Days later, audiences are invited to earwig on an intriguing, playful conversation between Belfast dance-maker Oona Doherty and her collaborator Dublin-based photographer/video artist Luca Truffarelli. The instinctive, wordless shared language they have forged is vividly illustrated via screened extracts from Doherty’s celebrated Hard to be Soft dance theatre quartet.
The festival’s commitment to the local performing arts sector is underlined by an online showcase, co-hosted by the Northern Ireland Arts Council and New York’s Irish Arts Center. It provides a platform for tour-ready work by some of the region’s leading companies and practitioners. These include Abomination: A DUP Opera by Conor Mitchell; three new dance pieces – Doherty’s Körper and Leib, Eileen McClory’s Brink and Dylan Quinn’s Questions of a Man; Removed, a powerful solo piece about the care system by writer/social activist Fionnuala Kennedy; Big Telly’s Macbeth, which transferred virtually from the festival to Creation Theatre Company, Oxford.
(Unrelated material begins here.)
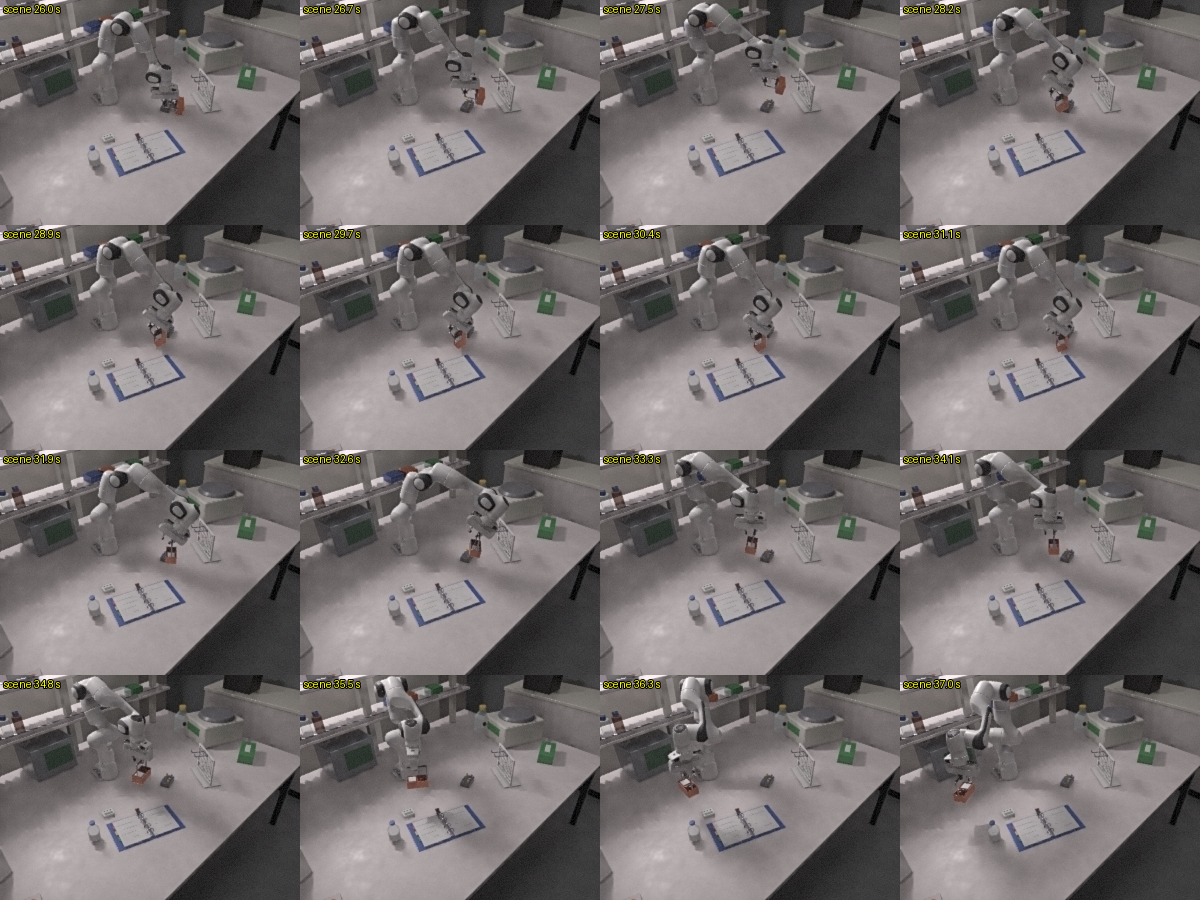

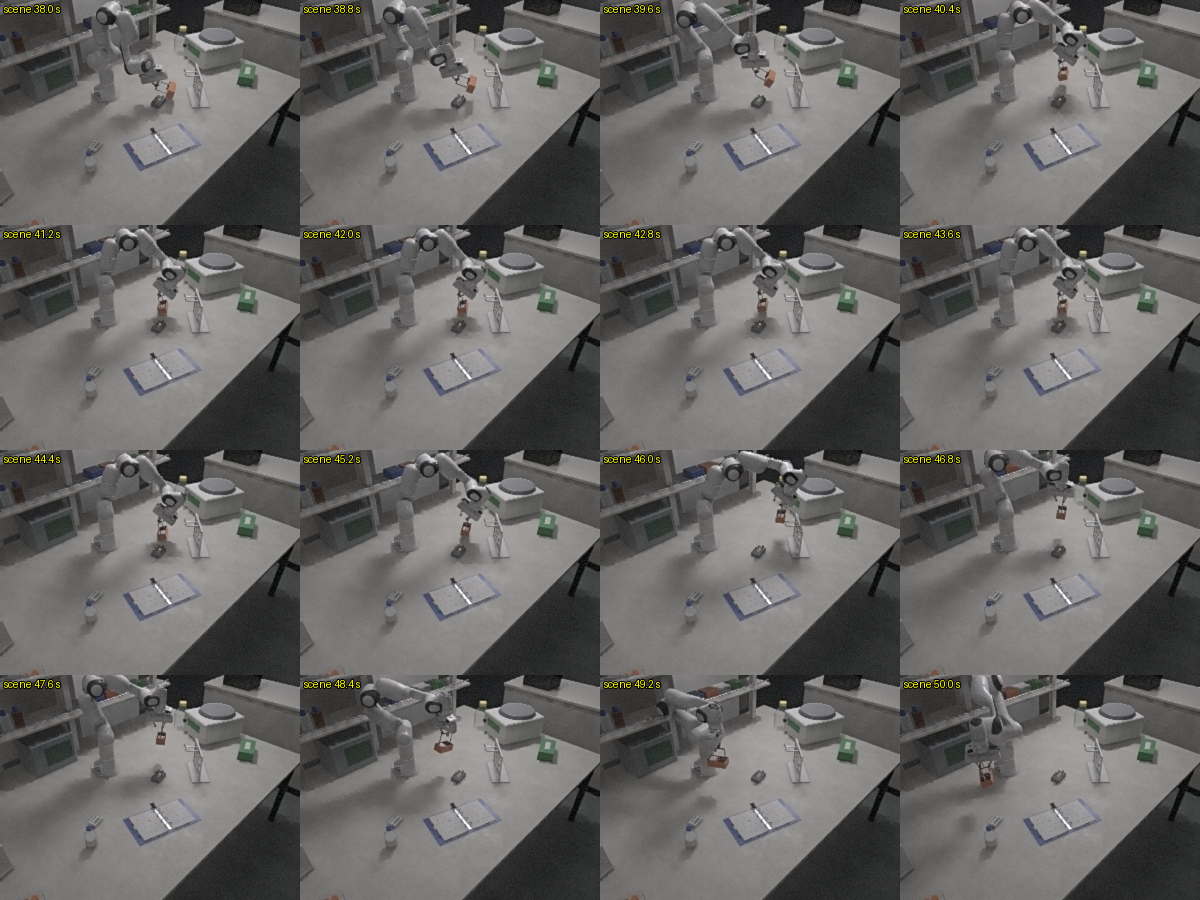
The literary element of the festival finds vibrant expression in No Word for ‘Stay’, a panel discussion about the place of poetry in the Northern Ireland Troubles, co-curated by poets Maria McManus and Moyra Donaldson and Nora Hickey, directrice of the Centre Culturel Irlandais in Paris.
And what a pleasure it is on a rainy Saturday afternoon to tune into a conversation between two exceptional debutant writers, Bryan Washington and Paul Mendez. From the heat of Houston, Texas and the autumn chill of London respectively, the two read from their highly acclaimed novels Lot and Rainbow Milk, finding inspiring common ground in their exchanges about race and sexuality from their contrasting cultural perspectives.
Their experiences find additional resonance in the world premiere of Josette Bushell-Mingo’s powerful film Call Nina!, her documentary tracing the creation of her solo show Nina, A Story About Me and Nina Simone, which she performed at the 2018 festival. Her angry, searching exploration of what it means to be a black actress in contemporary European theatre echo uncannily through Washington and Mendez’s exchange.
Conor Mitchell and his Belfast Ensemble embark on a new create perspective, looking into the past rather than the future with Septet (For Four), a live music/video performance, commemorating the 250th birthday of Beethoven. The rarely performed score, beautifully played live and dramatically intersecting with the dance performance, underlines Mitchell’s assertion that it represents, quite simply, a miniature orchestra.
There was more, much more, in this unique incarnation of the Belfast International Festival. Its carefully chosen and sensitively curated programme, created for the strange, strange world of the year 2020, will go down merrily in festival history.